Musings on the West Region

Texas received a four-seed in what appears to be a loaded West regional. But what exactly does that mean for the Longhorns' chances at a tournament run?

1) The NCAA Tournament Selection Committee didn't do Texas any favors. Not only were the Longhorns dropped to a No. 4 seed, but they were put in an absolutely brutal spot just to try and make the Sweet 16, much less a regional final. Sure, the Longhorns stuttered a bit down the stretch, losing three of their final four regular season games. But it appeared that Texas regained some of its lost touch in double-digit victories over Oklahoma and Texas A&M in the Big 12 Tournament, before succumbing to a red-hot and fired-up Kansas squad in the final. Still, the general feeling was that the Longhorns would get a two, potentially a three. Not a four.

2) Oakland is a tough first-round opponent. No, really. Remember when people fill out their brackets and start looking for upsets in the 5/12 and 4/13 games? The first thing they look for is a squad with a great record (Oakland enters the tournament at 25-9) with a track record of playing tough teams. Oakland played at West Virginia, at Purdue, at Illinois, at Ohio State and vs. Michigan State on a neutral court, while winning at Tennessee before breezing through Summit League competition with a 17-1 mark before winning the league tournament. Oakland also has a puncher's chance for two reasons. The first is an excellent offense ranked 13th in the country in adjusted efficiency and third in effective field goal percentage, while playing at the nation's seventh-fastest tempo. Secondly, Oakland boasts a future NBA post player in 6-foot-11 senior Keith Benson, one of the nation's premier shot-blockers. So the Longhorns better come ready to play, or it could be a quick trip.

3) Pray for Memphis. According to Ken Pomeroy, Arizona is the No. 25 team in the nation. Memphis is the No. 85. The Tigers aren't especially battle-tested, only playing one squad ranked in the KenPom top 25. They lost that game, an early-season showdown with Kansas, 81-68. Arizona played five such games, winning one of three against Washington (and sending another to overtime), putting a scare into Kansas and losing to Brigham Young. The Tigers' blossoming star is point guard Joe Jackson, who came on late in the season, but who — because of his small size — would likely get mangled by Dogus Balbay and Cory Joseph. The Wildcats' star player is scorer extraordinaire Derrick Williams. A projected top-five pick, Williams is a mobile 6-8, 240-pound force with a great driving game and a penchant for putting opposing big men in foul trouble. He's one of the nation's most efficient scorers (out of players who use at least 24 percent of their teams' possessions, his offensive rating is third nationally), who shoots an absurd 66.9 percent in effective field goal percentage, better than 60 percent from behind the arc, and gets to the free-throw line at a tremendous rate. In short, he's a rough matchup for anybody, much less the Longhorns, who wouldn't have anybody with his size, strength and skill level.

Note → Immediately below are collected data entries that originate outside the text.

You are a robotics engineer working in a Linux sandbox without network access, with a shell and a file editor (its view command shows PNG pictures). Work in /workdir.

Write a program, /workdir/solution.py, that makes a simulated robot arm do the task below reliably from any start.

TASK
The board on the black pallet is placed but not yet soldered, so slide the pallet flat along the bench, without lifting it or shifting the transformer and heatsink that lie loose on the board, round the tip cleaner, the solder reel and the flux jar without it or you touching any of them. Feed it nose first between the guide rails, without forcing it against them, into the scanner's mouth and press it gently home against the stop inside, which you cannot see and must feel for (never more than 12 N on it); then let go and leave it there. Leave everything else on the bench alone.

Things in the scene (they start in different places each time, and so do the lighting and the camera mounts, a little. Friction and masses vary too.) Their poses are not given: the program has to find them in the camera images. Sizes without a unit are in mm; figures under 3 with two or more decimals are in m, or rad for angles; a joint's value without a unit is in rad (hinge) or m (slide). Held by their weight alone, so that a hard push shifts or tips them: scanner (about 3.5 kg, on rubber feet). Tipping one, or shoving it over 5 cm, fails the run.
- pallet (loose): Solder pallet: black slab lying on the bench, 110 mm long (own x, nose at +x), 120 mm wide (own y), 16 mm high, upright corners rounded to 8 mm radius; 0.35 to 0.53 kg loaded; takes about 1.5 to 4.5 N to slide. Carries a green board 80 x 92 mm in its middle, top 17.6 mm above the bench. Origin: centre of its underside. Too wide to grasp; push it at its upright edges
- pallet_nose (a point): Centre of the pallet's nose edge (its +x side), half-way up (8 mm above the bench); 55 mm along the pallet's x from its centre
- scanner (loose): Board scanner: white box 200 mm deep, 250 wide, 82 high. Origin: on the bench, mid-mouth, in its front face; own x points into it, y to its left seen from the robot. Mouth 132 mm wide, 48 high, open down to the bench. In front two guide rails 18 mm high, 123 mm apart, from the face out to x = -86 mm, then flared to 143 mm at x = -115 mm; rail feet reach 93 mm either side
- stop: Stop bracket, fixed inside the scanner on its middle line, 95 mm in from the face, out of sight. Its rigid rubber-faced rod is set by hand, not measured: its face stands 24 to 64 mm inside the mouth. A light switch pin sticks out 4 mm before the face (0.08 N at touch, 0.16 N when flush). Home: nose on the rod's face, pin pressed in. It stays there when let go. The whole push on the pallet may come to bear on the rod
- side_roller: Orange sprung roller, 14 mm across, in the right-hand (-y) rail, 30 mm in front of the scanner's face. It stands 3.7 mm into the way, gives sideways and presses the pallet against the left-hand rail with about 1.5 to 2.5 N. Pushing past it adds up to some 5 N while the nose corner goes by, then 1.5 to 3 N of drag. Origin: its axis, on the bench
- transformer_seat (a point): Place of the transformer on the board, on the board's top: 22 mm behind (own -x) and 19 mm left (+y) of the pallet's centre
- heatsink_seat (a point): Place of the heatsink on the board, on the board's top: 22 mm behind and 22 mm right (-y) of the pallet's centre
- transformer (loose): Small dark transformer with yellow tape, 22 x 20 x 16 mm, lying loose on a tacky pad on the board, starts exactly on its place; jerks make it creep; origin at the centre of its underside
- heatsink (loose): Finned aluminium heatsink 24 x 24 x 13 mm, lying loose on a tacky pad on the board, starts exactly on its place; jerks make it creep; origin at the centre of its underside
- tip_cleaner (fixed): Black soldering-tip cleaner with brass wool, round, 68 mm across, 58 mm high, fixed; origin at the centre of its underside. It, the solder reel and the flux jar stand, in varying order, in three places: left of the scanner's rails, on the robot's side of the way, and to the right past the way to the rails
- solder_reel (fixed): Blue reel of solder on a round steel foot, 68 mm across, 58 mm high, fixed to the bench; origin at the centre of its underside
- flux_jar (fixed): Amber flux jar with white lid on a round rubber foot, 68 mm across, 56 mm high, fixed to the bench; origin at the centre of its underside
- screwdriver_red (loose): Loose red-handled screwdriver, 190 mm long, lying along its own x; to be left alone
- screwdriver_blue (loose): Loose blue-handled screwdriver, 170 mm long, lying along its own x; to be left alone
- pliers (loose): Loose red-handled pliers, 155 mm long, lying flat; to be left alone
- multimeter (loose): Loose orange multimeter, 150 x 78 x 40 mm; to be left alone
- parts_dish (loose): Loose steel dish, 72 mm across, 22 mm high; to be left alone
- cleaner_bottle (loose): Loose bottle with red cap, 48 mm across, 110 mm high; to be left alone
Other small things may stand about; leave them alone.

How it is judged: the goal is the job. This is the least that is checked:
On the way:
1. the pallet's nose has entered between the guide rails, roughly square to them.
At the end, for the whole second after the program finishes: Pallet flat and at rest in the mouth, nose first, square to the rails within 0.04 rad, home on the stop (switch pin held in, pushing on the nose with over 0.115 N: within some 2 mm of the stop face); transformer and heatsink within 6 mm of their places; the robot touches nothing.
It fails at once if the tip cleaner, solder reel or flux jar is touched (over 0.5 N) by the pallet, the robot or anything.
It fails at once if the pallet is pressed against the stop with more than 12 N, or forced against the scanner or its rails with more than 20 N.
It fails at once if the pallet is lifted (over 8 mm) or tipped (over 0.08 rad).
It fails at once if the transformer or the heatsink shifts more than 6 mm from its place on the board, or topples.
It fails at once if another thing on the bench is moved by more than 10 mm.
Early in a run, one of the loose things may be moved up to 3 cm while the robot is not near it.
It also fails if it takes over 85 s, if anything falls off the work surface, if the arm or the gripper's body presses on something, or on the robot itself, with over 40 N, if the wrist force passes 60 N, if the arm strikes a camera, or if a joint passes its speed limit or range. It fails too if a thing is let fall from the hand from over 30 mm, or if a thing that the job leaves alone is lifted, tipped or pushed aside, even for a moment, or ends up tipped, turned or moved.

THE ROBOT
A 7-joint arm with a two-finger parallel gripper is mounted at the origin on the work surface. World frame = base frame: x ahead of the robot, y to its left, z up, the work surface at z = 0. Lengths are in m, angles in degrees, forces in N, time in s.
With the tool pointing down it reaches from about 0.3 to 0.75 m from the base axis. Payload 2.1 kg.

4) Of course, if the Longhorns can get past an upset-minded Oakland and a likely brutal second-round matchup with Arizona, it hardly becomes easy sledding. Instead, the Longhorns would probably draw defending champion Duke, a squad that announced recently the likely addition of point guard Kyrie Irving to the fold. Irving was arguably the nation's best point guard before suffering an injury and missing most of the season. Without him, the Blue Devils are a Final Four contender. With him, they're probably the nation's best team. Still, there's not necessarily reason to fret. Out of the teams in the field, Texas is one of the tougher matchups, even for a full-speed Duke lineup. Balbay presents a difficult matchup for Irving, somebody who can stay in front of him and make everything difficult, while Thompson protects the rim. Joseph is one of the better defensive two-guards, and could force Nolan Smith into some difficult shots. Gary Johnson is one of the few defenders nationally with the ability to guard Kyle Singler inside and out. And more importantly, the Blue Devils don't have anybody to handle Jordan Hamilton at the three, a problem exposed by Harrison Barnes in the North Carolina match-ups.

5) With all of those challenges afoot, it will be interesting to gauge the Longhorns at season's end. There's no shame in losing a 4-5 game, particularly with a tough draw in Arizona. A first-round exit will have many howling that Texas coach Rick Barnes might have lost his touch with another late-season meltdown. But what of a second-round defeat? How would people take that loss? If J'Covan Brown and Hamilton are able to heat up, Texas is capable of making a run here. They're tough enough defensively to provide problems, but will need the offense to step up to shoulder some of that load. Barnes said at the Big 12 Tournament that the Longhorns were a team nobody wanted to face in March. And he's absolutely right. But the 'Horns have been grouped with other teams in that same category. With a relatively young team, a tournament run through the tough draw could give next year's team something solid to build on.